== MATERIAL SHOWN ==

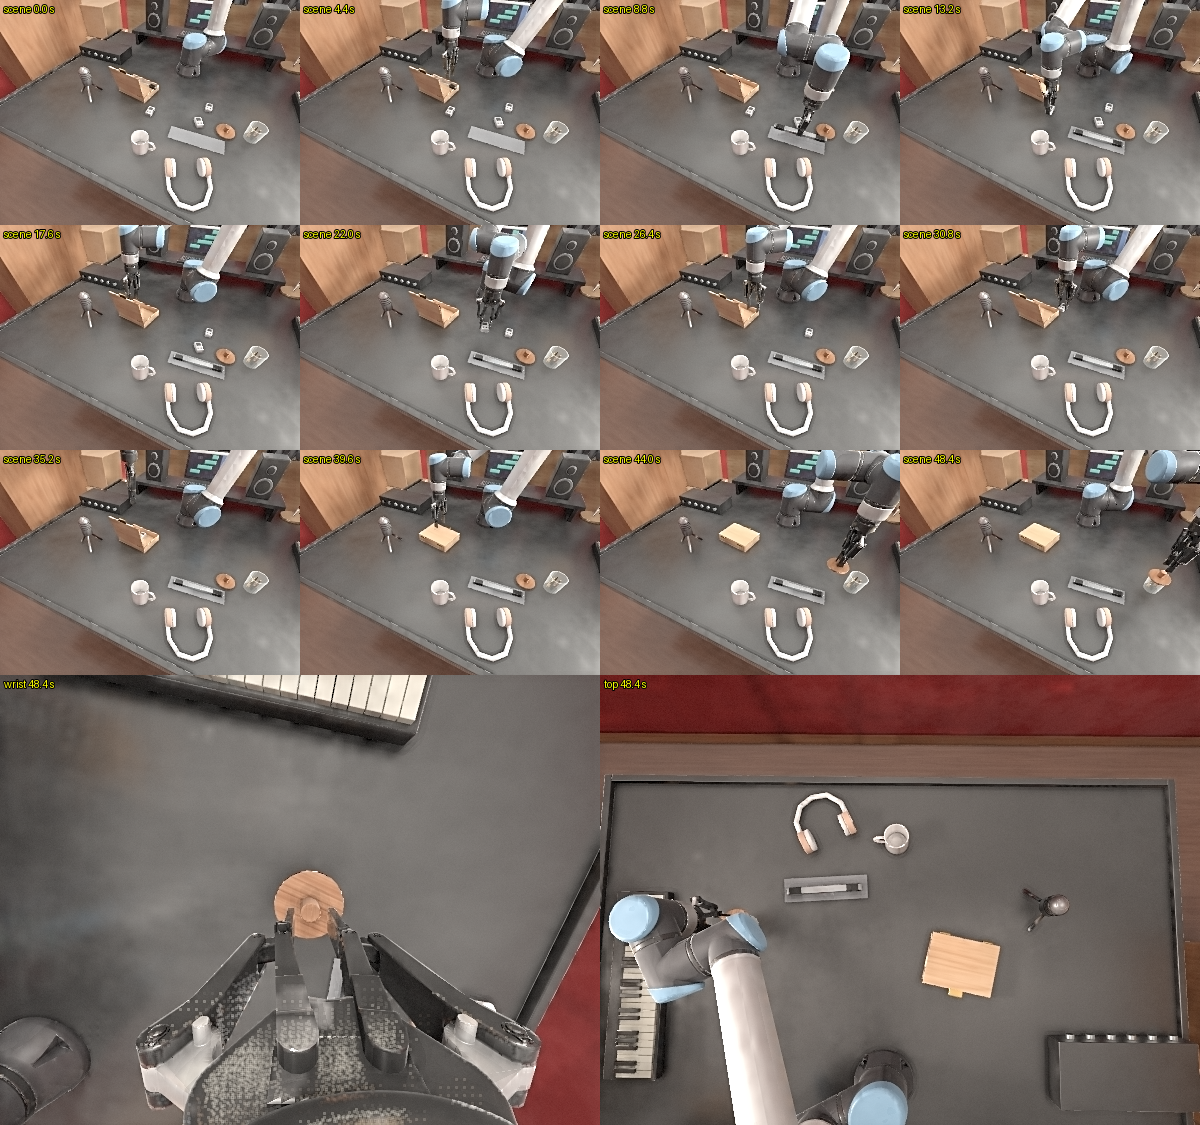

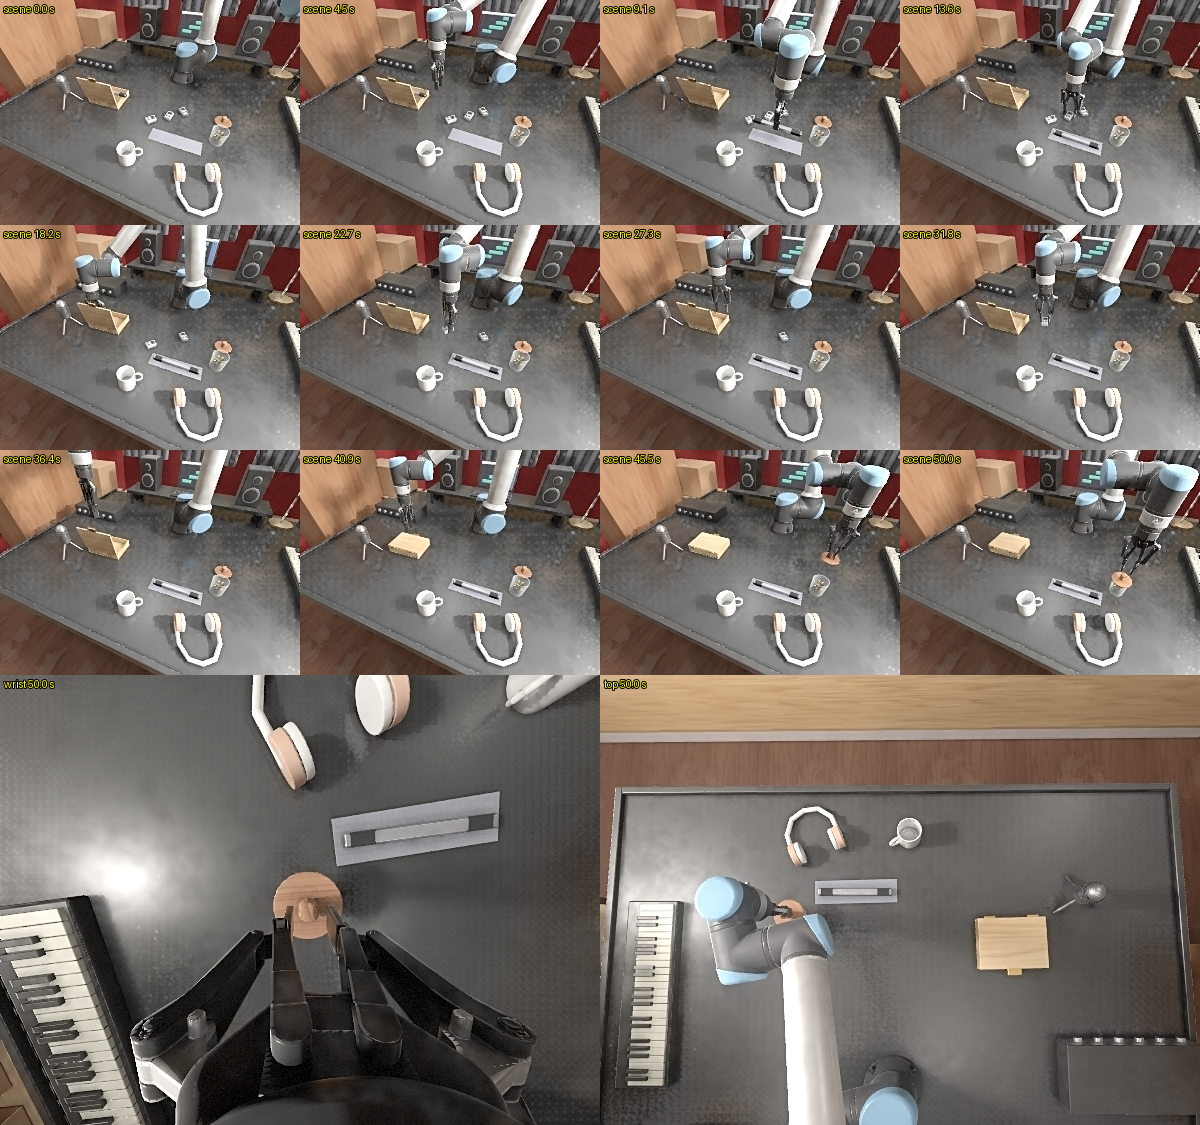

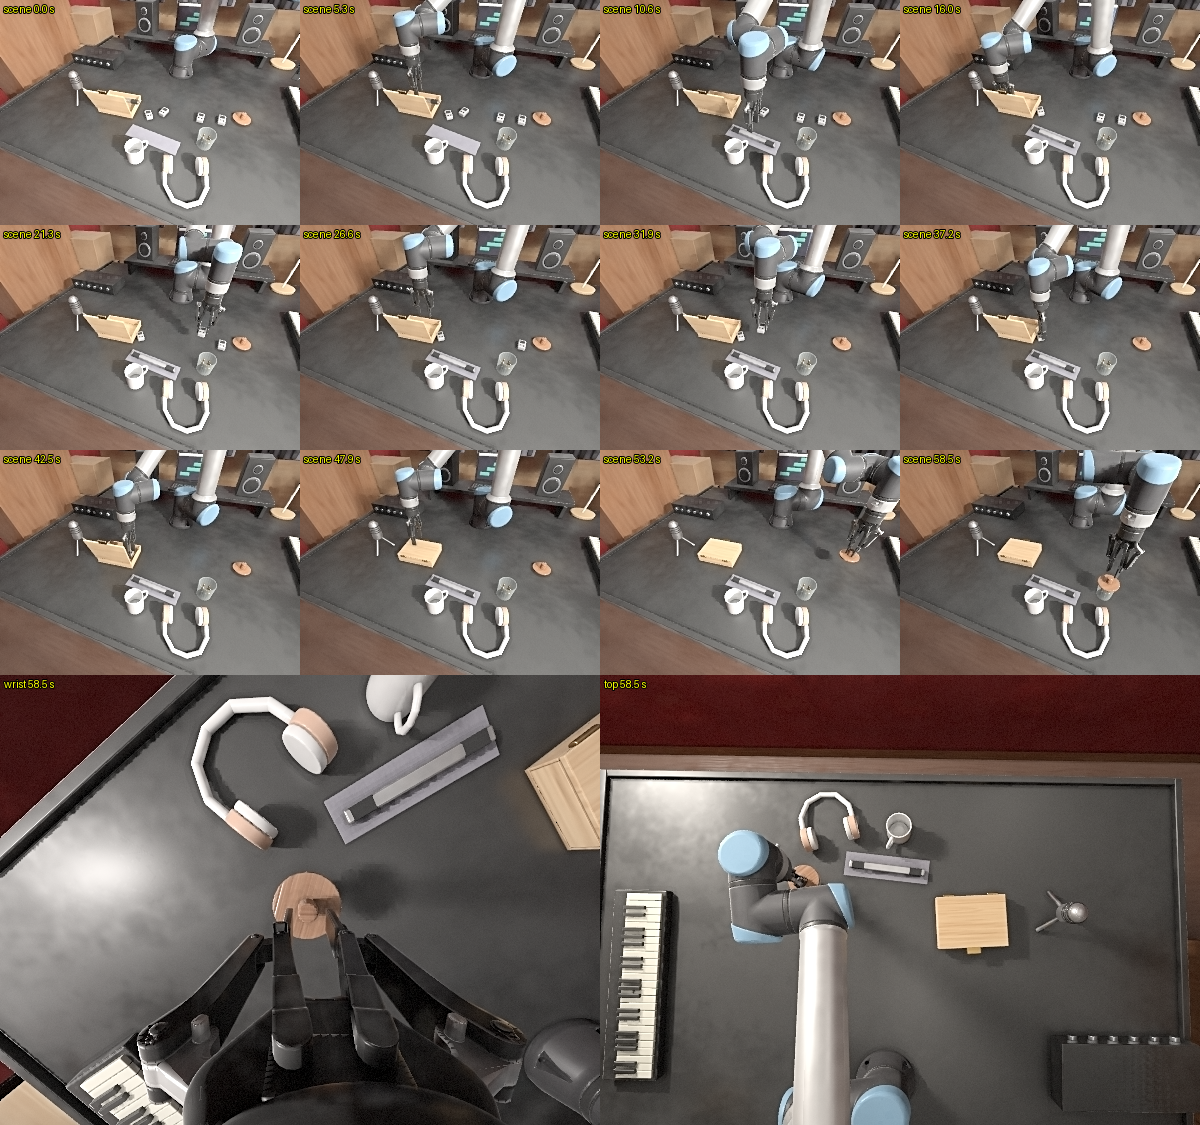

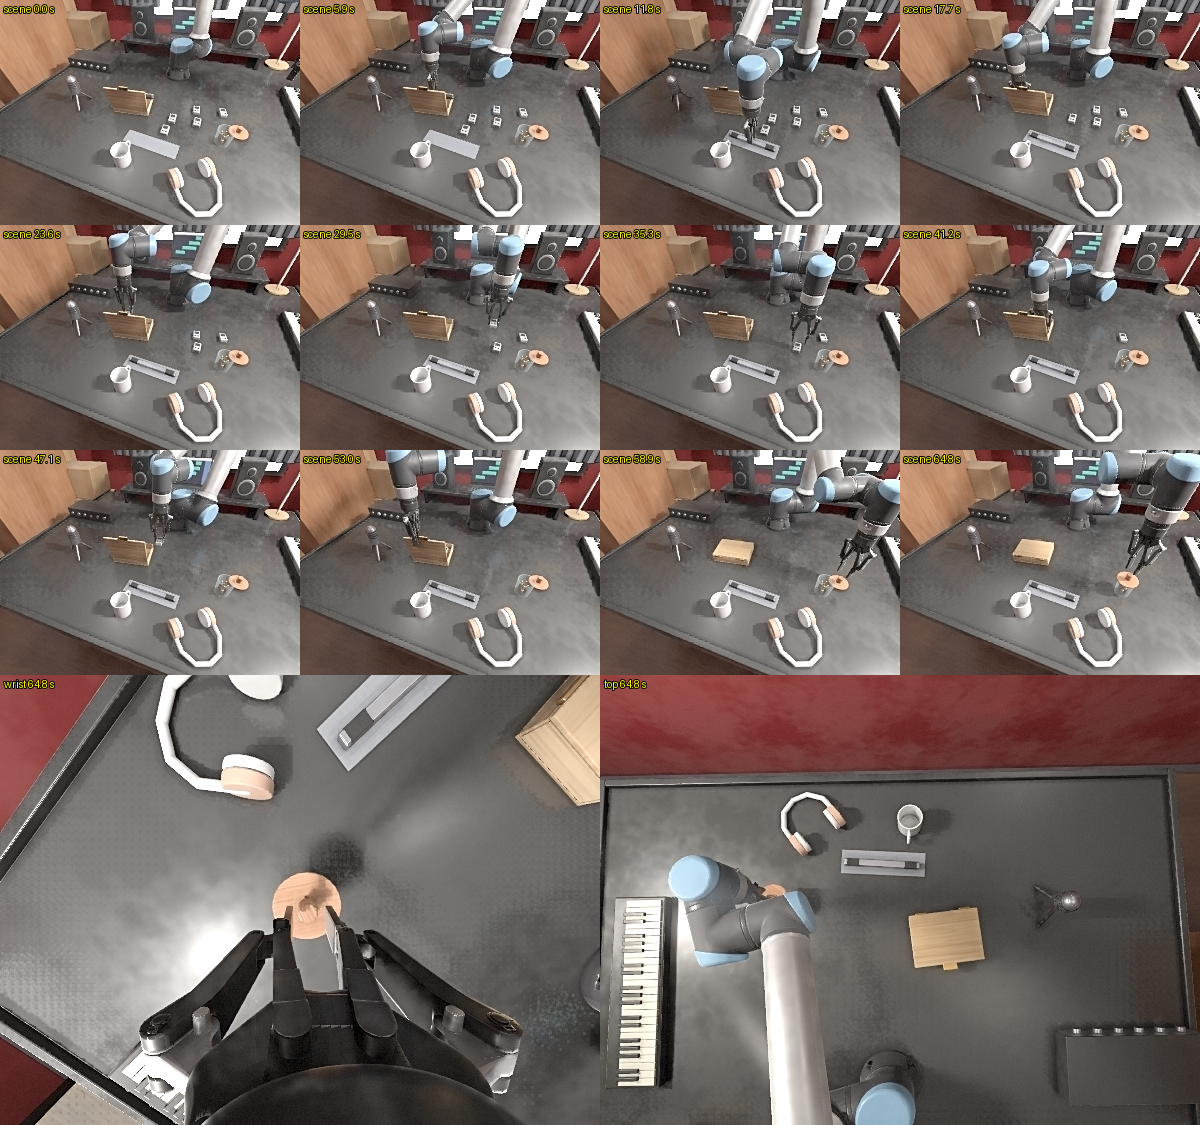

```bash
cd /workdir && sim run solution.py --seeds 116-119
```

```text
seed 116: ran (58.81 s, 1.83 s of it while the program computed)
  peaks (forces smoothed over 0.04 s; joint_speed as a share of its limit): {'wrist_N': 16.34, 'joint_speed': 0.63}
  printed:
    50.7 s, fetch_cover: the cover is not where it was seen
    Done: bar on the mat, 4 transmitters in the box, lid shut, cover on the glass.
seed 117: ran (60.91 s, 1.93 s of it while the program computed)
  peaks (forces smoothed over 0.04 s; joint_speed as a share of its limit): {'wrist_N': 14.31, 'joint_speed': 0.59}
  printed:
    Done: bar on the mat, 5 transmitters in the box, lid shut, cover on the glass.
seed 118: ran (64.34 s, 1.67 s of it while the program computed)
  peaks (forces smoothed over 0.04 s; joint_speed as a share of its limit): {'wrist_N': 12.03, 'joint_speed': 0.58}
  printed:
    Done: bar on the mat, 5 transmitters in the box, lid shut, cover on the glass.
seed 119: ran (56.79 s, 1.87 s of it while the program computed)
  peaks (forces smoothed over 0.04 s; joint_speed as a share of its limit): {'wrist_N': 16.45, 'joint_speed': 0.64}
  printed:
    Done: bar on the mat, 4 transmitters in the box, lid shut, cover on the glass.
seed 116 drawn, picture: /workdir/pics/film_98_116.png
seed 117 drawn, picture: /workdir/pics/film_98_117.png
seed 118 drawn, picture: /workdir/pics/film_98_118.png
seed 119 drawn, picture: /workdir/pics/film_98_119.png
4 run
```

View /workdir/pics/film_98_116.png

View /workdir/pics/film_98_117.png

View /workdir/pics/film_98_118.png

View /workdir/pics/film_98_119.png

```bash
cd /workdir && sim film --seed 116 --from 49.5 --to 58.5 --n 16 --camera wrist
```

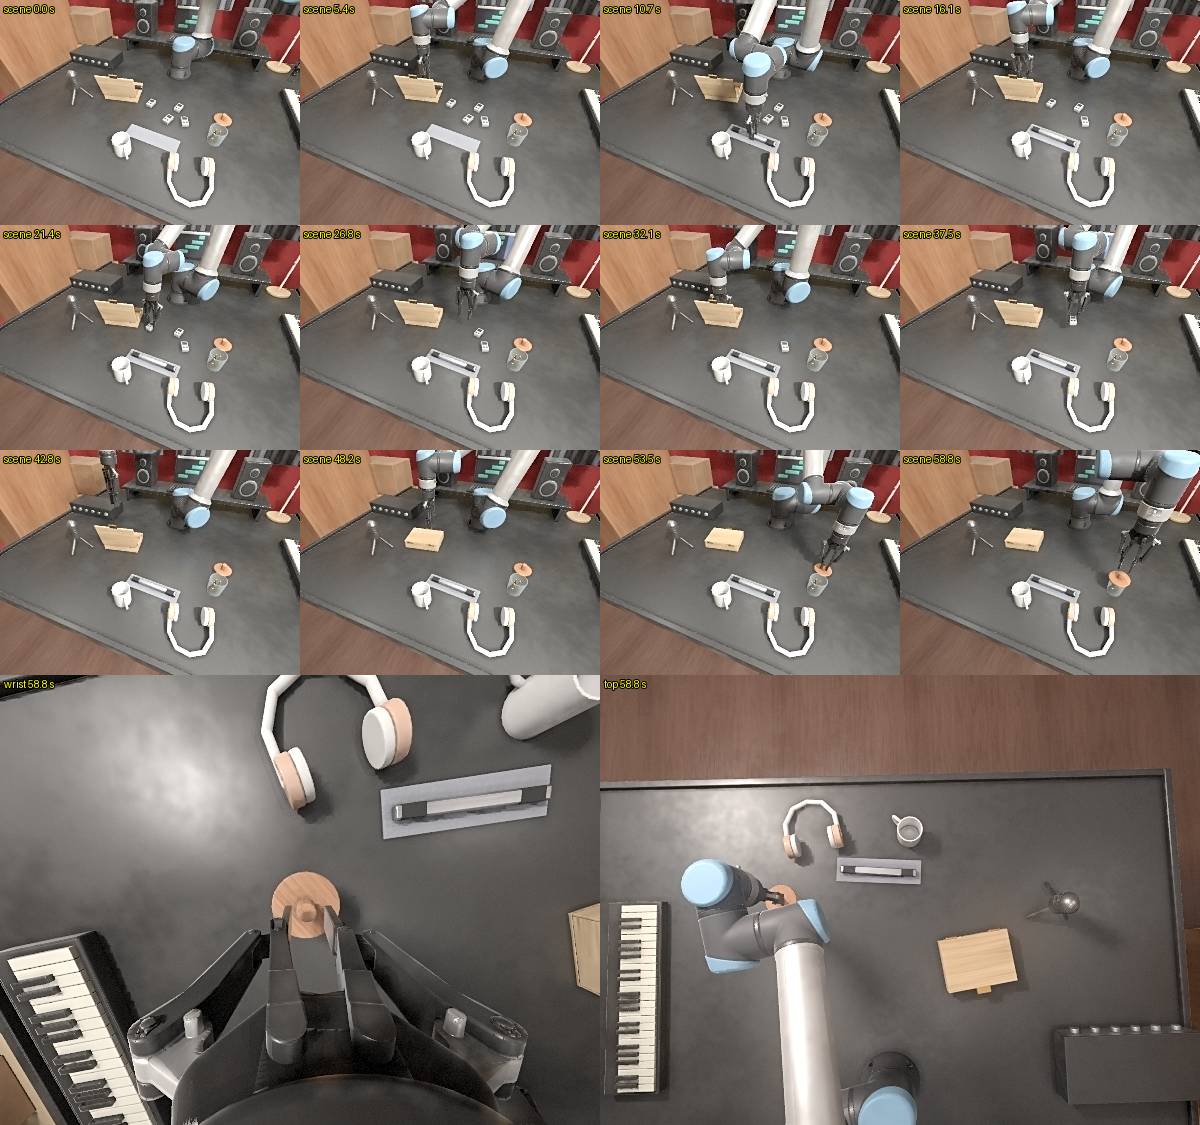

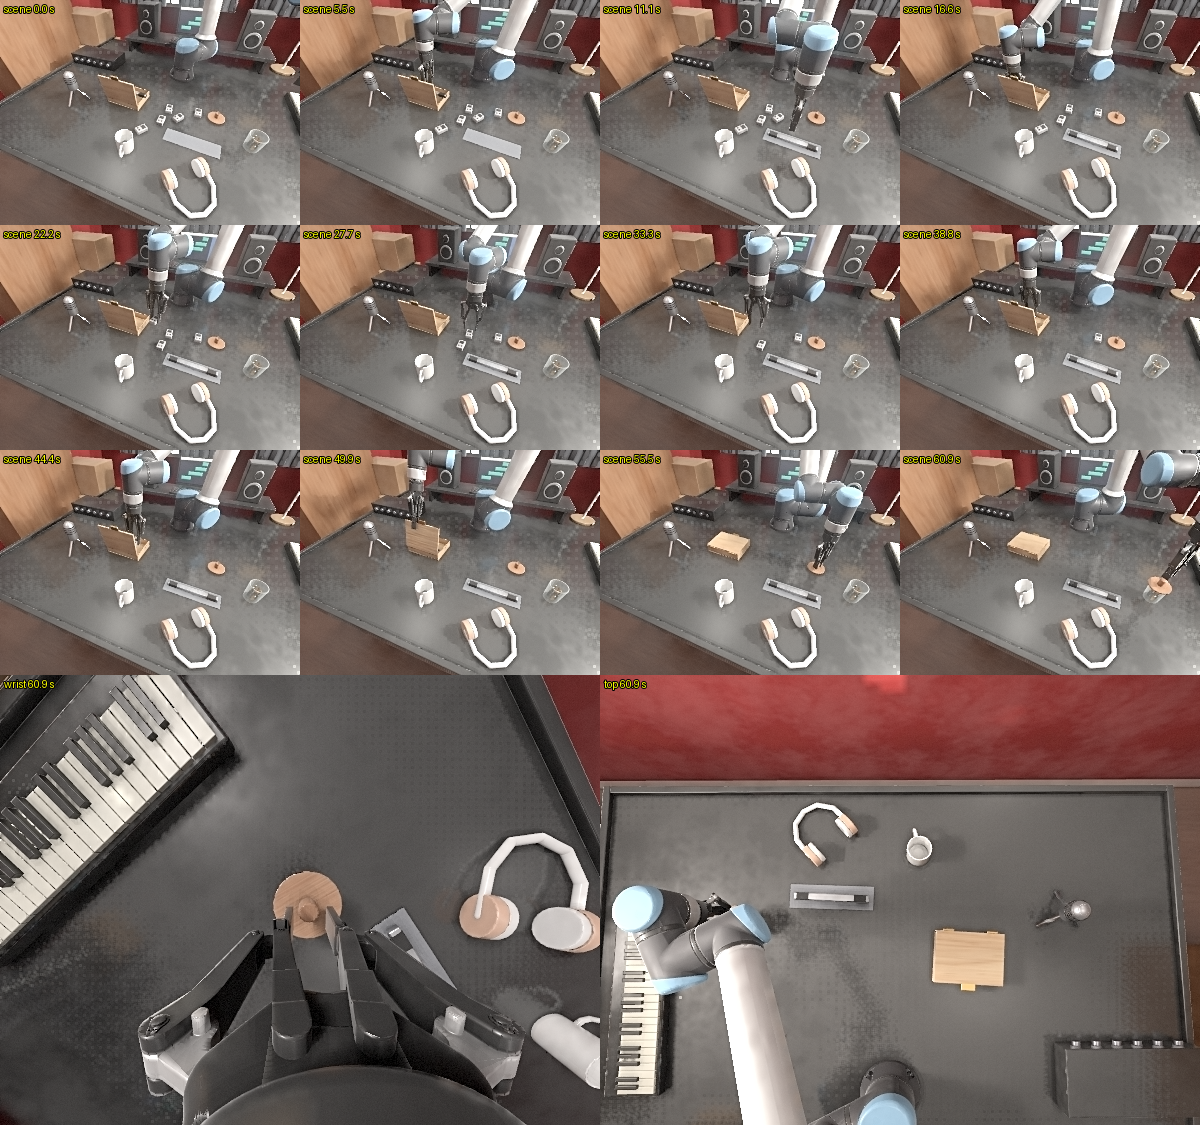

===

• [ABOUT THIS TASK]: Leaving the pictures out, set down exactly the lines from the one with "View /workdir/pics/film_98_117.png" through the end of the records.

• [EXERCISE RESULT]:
View /workdir/pics/film_98_117.png

View /workdir/pics/film_98_118.png

View /workdir/pics/film_98_119.png

```bash
cd /workdir && sim film --seed 116 --from 49.5 --to 58.5 --n 16 --camera wrist
```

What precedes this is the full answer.